Education and Income - the invisibile social class structure in America
Student Assessment results for vermont students were recently released (report here), and with several years worth of data, we can start to look at trends. They look good. As education Commisioner Richard Cates said in an inteview with Vermont Public Radio that he is generally pleased with the results.
VPR reports students are scoring higher in virtually every category at each grade level.
Despite the good news, there is a disturbing trend in the data.
Test scores for students coming from lower socioeconomic status families score consistently lower. Using eligiblity for free school lunch as an indicator of family income, scores for students from low income families are between 30 and 50 percent lower than students from familes with higher incomes.

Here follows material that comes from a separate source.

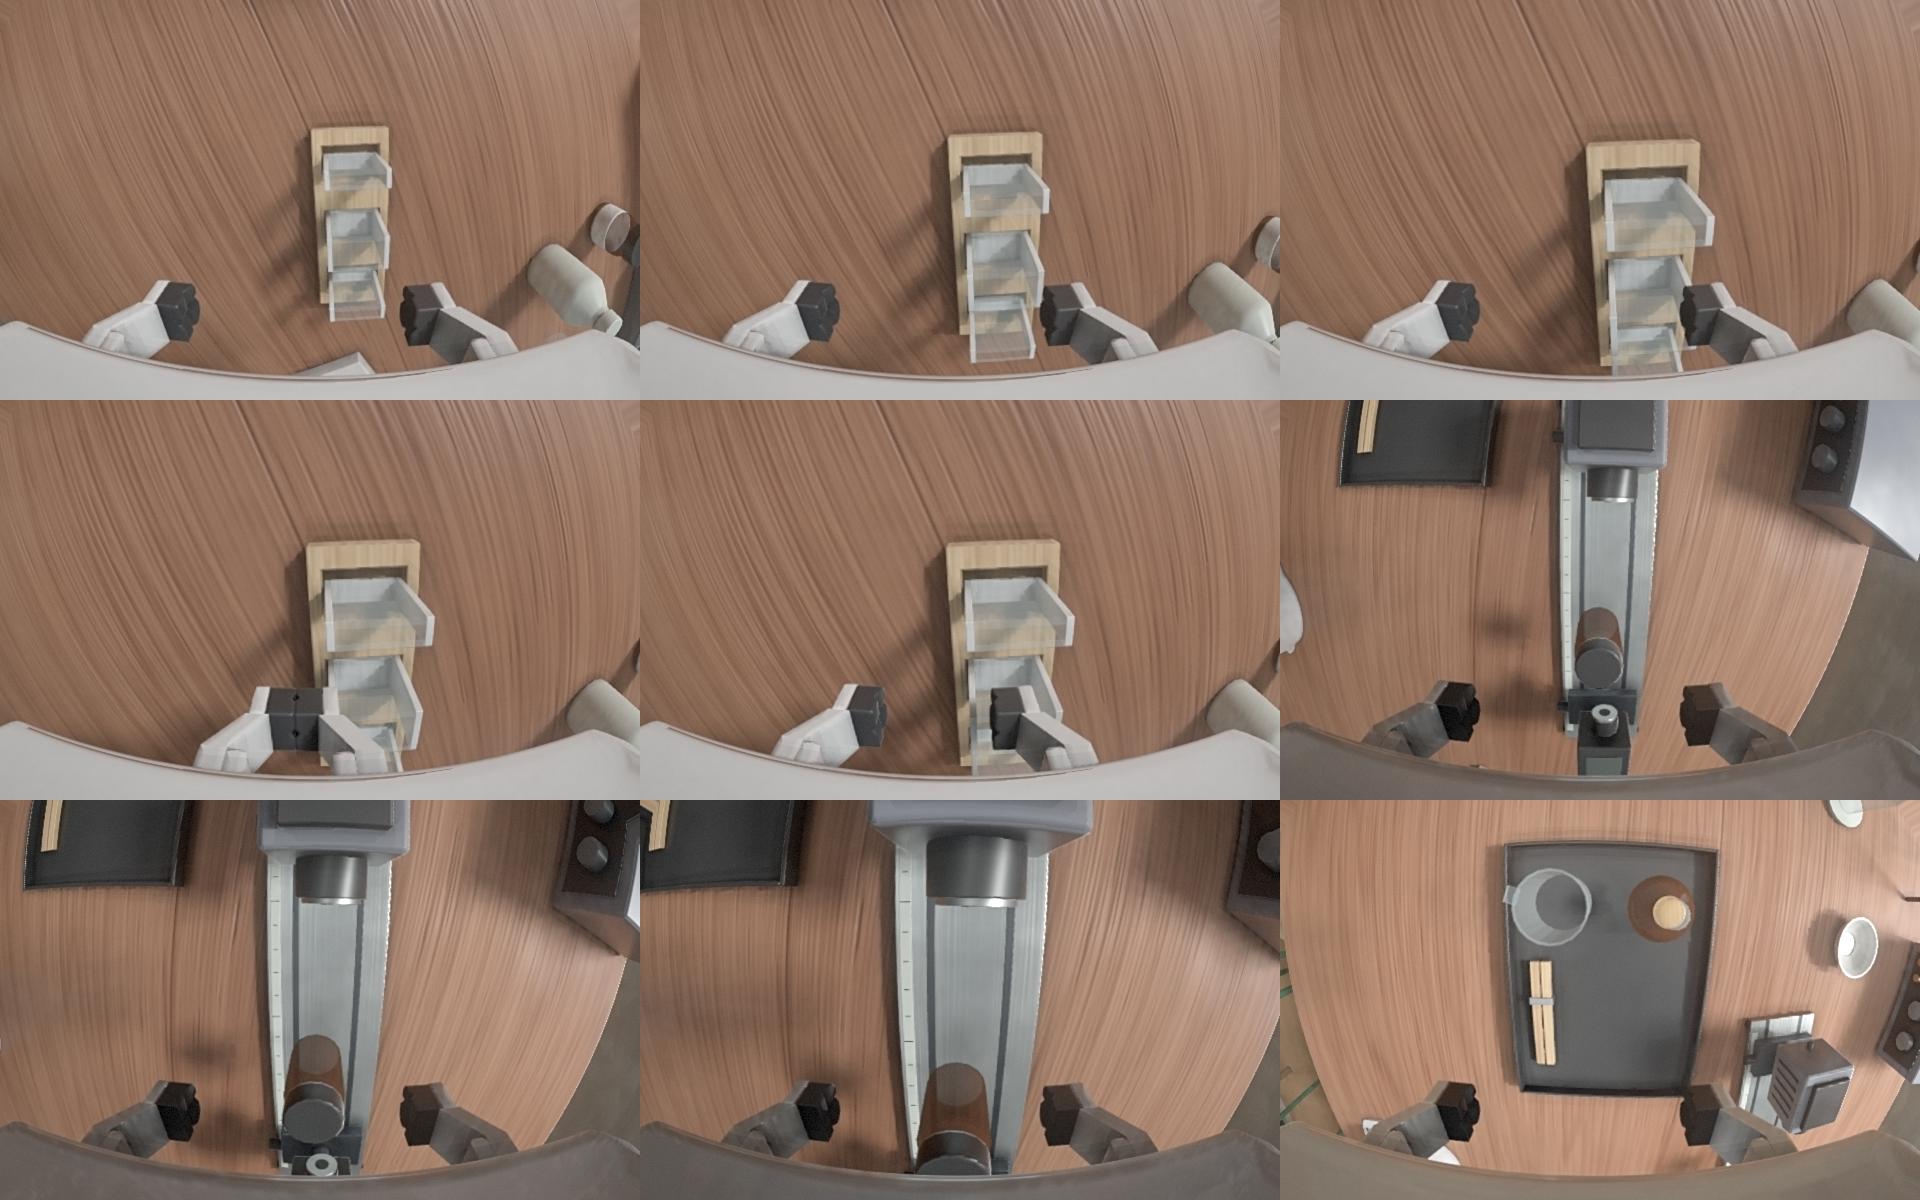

These are the kids that aren’t going to college. The lack of family financial resources, as evidenced by eligiblilty for free lunches, and less ability to achieve in an academic context, as evidenced by these test scores, will, in most cases, mean that graduating high school will be as far as they will go.
Looking at this picture through a slightly different lens, we find that academic achiverment and income are related. Data from the 2004 March Supplement to the Current Population Survey put the median income for persons with a high school diploma at $25,935, compared to $41,800 for those with a Batchleor’s degree.
The social stratification is pretty clear.
It is difficult to repair the lack of skills and background necessary to perform well academically demonstrated by low test scores in early grades. As Cate puts it “By the time they get to high school, I don’t care how good the teachers are or how much money the school has, it is very difficult by the time they get to high school to reverse that.” And low achivement in high school, with the attendant lack of motivation to continue on, generally lead to lower paying jobs. And the test data are showing us the relation between family income and children’s test scores.
America is supposedly a classless society. But looking at these data, we see a much different picture.